Nos conformaríamos em ler somente as teses prontinhas, livros acabados, edições bem cuidadas, sem erros, sem lacunas, e principalmente sem atos falhos. Não perceberíamos tão bem  as metáforas obsedantes que perseguem a cabeça dos escritores, os equívocos depois reprocessados dos ensaístas, a permanente incerteza dos pesquisadores. Sem os rascunhos, não teríamos os cadernos de Darwin, os escritos secretos de Newton, as anotações de Gauguin, os desenhos criptográficos de Da Vinci, as duas preciosas versões do Grande Sertões de Guimarães Rosa (visite-os na impressionante Brasiliana Usp) ou os diários de Kafka.  A extinção do rascunho pode ter sido um golpe letal no que Carlo Guizburg certa vez nomeou como paradigma indiciário. Ele nos conta que a elucidação de autoria de obras nas pinturas nas antigas galerias italianas — levada adiante através de uma metodologia proposta pelo médico forense Morelli e usada por Freud — estaria mais nos pequenos detalhes quase inimitáveis do que no “jeitão”, ou seja na tipicidade do óleo sobre tela. Tanto o  falsificador como o imitador esmeravam-se em copiar o estilo, vale dizer o estereótipo, e raramente se preocupavam com minúcias como sombra, brilho dos olhos, unhas, disposição das sobrancelhas.  Tivéssemos só tipografias limpinhas e impecáveis desconheceríamos livros com anotações e desenhos rabiscados dentro e fora do texto. Um dos mais recentes e importantes achados foi feito por George Koppelman e Daniel Wechsler e publicado sob o título “Shakespeare’s Beehive” (Colméia de Shakespeare) — ainda inédito em português — quando encontraram num depósito leiloado no Canadá um impressionante dicionário, o “Alviare” de 1580, com prováveis anotações manuscritas de Shakespeare.

A verdade é que, sem os rascunhos, estaríamos condenados à indesejável utopia que Jorge Luis Borges chamou de “la pagina de la perfeccion“. Ela não existe, mas não é que a pasteurização das edições tornou isso quase possível. Os exemplares saem já prontos, triplamente revisados. A indústria editorial e seus agentes esforçaram-se para torná-los inquestionáveis, assépticos, e sua higienização virou o símbolo de um produto quase perfeito.

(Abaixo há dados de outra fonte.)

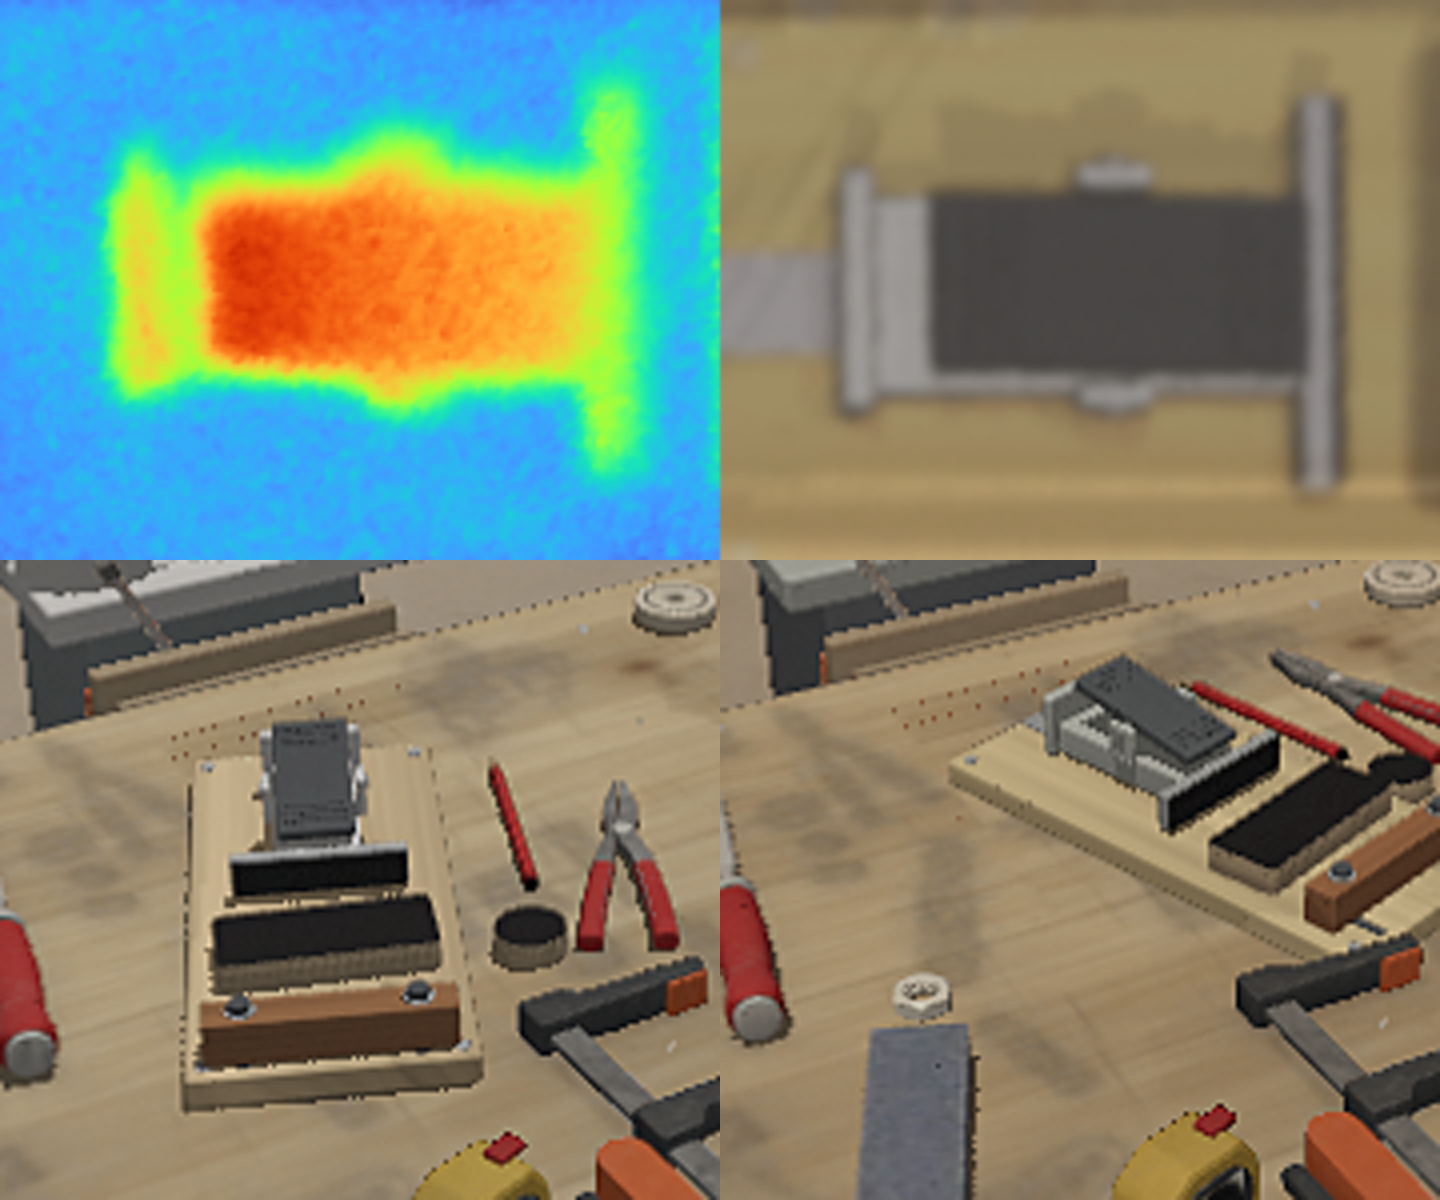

Mas e se quiséssemos conhecer não só o item acabado? E se disséssemos que gostaríamos de saber mais das etapas, do processo mental de elaboração, de como os originais emergiam de forma bruta das cabeças dos autores? E se precisássemos de uma visão panorâmica das palavras desencaminhadas, das ideias perdidas, dos extravios  iniciáticos de cada artista? Seria uma imperdoável indiscrição? Uma curiosidade ilícita? Ou a inquietude intelectual nos autorizaria a investigar as referencias culturais que afinal nos forjou até o limite? E se a chave para entender a história realmente estivesse nos detalhes, nas omissões voluntárias, nos textos descartados ou destruídos nas lareiras e trituradoras de papel? Sem o rascunho estaríamos todos cegos aos devaneios, aos atalhos descartados, à intimidade desconhecida, à faceta oculta da imaginação.

De toda forma parece que O Rascunho insiste em sobreviver. E é por essa notável e contra-intuitiva persistência que recomendo a leitura e assinatura de um importante e resiliente Jornal de Literatura publicado desde 2000 em Curitiba chamado exatamente de “Rascunho”, eis uma amostra : http://rascunho.com.br/o-direito-ao-silencio/.

PS- Acabo de salvar este texto como rascunho.